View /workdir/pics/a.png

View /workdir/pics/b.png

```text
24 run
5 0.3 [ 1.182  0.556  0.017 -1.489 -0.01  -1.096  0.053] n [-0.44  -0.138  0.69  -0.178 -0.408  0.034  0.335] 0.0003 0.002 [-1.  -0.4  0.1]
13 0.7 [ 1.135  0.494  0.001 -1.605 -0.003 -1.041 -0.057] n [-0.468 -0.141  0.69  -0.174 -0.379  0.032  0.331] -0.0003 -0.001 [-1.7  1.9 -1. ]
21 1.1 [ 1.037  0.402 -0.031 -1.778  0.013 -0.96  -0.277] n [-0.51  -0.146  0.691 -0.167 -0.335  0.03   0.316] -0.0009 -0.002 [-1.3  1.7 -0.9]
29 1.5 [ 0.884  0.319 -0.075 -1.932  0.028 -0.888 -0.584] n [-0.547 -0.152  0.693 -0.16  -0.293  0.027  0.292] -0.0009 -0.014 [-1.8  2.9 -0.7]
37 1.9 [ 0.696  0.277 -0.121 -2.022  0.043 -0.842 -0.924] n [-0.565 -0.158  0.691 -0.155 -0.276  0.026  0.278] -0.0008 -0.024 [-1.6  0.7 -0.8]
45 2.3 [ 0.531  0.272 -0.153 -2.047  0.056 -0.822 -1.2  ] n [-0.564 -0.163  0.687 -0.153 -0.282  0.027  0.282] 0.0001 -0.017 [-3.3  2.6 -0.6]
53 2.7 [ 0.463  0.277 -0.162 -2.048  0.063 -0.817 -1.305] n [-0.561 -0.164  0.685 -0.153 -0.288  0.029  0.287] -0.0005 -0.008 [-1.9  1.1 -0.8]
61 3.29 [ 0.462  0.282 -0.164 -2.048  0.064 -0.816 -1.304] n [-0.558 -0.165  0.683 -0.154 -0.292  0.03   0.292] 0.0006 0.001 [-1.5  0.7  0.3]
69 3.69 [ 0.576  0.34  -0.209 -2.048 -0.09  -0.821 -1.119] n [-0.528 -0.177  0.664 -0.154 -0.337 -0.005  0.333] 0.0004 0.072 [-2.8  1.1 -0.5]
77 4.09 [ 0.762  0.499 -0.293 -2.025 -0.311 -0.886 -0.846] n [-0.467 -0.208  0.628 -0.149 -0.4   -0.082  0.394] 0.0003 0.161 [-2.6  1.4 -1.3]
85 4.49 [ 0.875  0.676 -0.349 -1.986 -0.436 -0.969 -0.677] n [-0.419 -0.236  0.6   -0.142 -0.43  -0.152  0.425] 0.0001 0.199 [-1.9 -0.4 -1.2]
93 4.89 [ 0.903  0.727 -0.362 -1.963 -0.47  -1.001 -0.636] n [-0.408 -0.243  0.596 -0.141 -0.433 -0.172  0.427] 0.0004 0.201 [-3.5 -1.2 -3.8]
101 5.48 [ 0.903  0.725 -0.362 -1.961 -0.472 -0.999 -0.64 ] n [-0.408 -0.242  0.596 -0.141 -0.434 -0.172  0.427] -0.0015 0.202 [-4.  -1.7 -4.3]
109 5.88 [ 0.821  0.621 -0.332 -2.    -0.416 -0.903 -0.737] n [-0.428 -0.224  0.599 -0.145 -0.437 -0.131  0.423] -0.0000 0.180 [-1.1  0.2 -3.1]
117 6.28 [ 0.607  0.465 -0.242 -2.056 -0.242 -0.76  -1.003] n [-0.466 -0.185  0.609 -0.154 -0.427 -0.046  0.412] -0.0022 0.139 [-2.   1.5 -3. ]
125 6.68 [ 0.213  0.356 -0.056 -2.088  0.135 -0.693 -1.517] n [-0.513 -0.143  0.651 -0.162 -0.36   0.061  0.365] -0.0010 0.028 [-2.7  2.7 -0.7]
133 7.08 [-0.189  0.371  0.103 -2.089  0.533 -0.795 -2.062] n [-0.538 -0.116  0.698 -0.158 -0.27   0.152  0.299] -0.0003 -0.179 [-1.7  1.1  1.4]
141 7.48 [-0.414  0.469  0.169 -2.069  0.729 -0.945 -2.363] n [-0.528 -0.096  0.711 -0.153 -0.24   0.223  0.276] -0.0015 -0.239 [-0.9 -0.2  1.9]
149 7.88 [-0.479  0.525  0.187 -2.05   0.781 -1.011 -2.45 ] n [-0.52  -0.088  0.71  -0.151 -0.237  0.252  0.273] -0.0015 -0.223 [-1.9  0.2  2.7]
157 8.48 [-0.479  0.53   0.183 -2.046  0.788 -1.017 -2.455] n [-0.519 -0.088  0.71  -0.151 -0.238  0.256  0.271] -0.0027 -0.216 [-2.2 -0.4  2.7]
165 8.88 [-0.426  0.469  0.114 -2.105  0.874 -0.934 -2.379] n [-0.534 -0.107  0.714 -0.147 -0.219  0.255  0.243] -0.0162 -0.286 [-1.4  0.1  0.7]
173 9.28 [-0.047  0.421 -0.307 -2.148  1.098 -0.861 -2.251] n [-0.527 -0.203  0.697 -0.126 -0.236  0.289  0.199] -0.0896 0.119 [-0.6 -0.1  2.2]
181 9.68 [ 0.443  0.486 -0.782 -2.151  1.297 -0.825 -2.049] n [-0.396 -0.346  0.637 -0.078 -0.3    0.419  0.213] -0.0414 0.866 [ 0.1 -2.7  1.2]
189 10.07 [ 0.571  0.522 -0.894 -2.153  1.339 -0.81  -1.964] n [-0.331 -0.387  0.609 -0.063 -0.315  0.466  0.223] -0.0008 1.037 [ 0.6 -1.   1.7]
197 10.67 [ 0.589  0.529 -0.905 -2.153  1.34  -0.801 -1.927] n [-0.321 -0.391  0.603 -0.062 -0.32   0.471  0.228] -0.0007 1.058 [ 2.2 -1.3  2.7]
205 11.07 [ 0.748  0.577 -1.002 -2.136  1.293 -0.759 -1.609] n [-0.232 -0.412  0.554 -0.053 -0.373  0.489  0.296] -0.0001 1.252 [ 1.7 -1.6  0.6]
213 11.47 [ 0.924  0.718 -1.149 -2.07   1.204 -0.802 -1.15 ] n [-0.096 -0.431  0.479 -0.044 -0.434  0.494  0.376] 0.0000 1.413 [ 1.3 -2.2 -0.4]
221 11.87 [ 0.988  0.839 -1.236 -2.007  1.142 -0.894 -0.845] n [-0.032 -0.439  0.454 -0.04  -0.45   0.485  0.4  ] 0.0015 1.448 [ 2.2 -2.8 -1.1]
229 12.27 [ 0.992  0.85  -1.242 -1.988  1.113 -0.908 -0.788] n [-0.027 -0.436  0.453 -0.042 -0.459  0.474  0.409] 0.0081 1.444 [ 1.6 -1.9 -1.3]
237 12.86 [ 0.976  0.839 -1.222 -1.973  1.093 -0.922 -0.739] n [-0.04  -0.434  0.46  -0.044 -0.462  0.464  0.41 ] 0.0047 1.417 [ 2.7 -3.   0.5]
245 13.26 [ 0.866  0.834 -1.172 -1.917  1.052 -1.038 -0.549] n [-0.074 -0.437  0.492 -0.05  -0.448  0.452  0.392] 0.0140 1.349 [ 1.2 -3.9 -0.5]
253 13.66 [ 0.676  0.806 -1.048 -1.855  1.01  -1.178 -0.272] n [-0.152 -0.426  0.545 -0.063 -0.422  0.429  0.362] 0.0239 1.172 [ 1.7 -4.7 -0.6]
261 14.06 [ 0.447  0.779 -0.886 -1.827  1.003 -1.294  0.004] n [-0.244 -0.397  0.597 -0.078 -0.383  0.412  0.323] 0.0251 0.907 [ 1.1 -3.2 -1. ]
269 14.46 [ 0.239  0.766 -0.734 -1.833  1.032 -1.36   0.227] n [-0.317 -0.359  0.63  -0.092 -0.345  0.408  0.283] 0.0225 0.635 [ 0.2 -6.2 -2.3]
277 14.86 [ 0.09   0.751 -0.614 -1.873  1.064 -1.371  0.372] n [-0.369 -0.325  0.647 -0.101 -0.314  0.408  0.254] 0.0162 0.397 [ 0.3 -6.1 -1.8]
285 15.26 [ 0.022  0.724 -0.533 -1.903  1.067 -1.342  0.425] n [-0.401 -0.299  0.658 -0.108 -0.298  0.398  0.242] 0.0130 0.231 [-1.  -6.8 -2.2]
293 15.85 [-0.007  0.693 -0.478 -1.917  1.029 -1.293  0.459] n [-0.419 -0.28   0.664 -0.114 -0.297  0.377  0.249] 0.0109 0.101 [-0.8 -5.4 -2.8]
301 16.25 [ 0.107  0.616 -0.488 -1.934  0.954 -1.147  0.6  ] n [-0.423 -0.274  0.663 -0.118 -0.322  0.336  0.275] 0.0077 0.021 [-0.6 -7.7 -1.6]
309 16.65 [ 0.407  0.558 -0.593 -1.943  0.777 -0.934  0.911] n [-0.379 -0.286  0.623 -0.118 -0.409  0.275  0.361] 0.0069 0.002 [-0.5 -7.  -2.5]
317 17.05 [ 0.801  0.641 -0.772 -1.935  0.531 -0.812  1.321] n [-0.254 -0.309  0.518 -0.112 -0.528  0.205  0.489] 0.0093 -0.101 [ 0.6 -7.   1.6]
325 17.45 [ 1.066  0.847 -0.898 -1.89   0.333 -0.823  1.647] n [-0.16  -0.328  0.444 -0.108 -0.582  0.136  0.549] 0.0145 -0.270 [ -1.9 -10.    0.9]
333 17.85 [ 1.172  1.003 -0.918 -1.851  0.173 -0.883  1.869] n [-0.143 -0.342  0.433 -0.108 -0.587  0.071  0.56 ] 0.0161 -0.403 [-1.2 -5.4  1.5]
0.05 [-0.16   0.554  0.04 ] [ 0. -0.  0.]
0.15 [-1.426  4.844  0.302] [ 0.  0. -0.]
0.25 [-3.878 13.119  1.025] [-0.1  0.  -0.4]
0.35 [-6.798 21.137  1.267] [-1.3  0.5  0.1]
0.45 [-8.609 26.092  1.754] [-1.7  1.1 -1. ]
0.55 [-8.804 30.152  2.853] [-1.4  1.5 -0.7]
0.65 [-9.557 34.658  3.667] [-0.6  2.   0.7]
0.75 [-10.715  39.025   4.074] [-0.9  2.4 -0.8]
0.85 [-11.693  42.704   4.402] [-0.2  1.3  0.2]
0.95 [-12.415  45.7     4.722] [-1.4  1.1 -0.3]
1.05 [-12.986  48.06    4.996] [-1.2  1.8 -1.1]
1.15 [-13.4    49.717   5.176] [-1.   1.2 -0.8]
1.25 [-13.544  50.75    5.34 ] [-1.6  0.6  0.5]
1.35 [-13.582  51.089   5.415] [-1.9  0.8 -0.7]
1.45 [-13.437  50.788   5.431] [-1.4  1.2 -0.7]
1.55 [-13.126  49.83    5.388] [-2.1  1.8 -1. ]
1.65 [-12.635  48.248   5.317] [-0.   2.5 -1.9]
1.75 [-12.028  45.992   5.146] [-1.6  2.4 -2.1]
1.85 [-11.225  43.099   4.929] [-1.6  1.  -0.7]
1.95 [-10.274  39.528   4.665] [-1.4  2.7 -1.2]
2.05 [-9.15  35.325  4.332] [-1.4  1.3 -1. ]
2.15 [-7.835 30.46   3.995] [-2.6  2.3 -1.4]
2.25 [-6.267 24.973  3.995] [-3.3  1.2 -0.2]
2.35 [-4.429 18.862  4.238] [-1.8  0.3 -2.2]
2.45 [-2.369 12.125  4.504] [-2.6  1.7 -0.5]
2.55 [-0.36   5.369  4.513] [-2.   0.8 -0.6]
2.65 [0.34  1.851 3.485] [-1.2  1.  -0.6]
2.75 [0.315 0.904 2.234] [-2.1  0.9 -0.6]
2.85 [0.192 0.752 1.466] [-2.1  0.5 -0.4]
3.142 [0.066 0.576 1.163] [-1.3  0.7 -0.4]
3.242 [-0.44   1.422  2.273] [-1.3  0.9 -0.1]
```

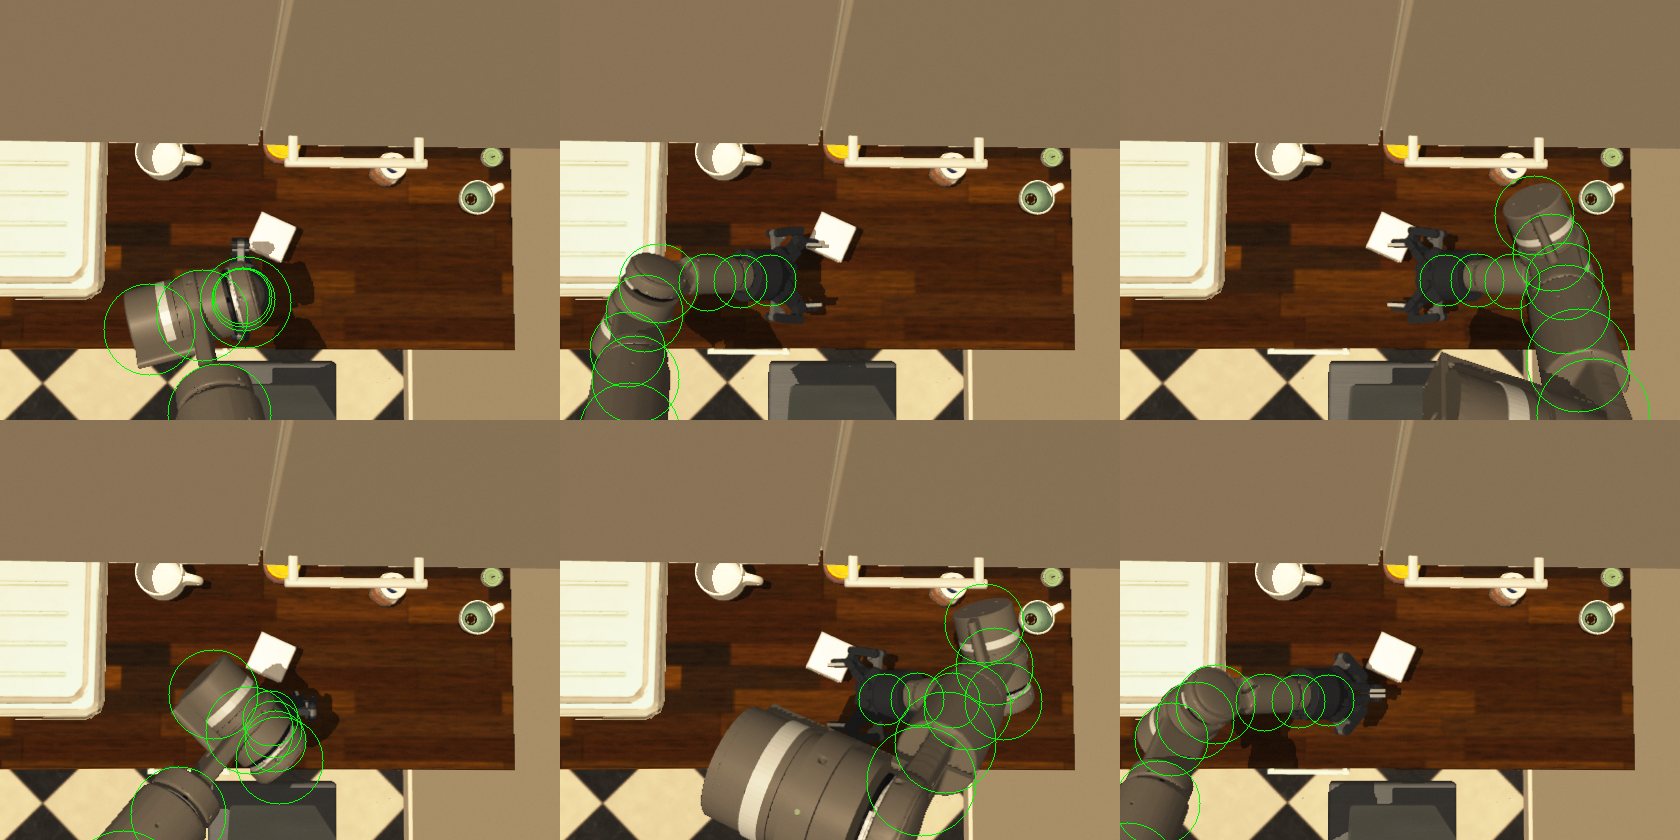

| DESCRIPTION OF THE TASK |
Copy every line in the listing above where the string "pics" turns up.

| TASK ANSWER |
View /workdir/pics/a.png
View /workdir/pics/b.png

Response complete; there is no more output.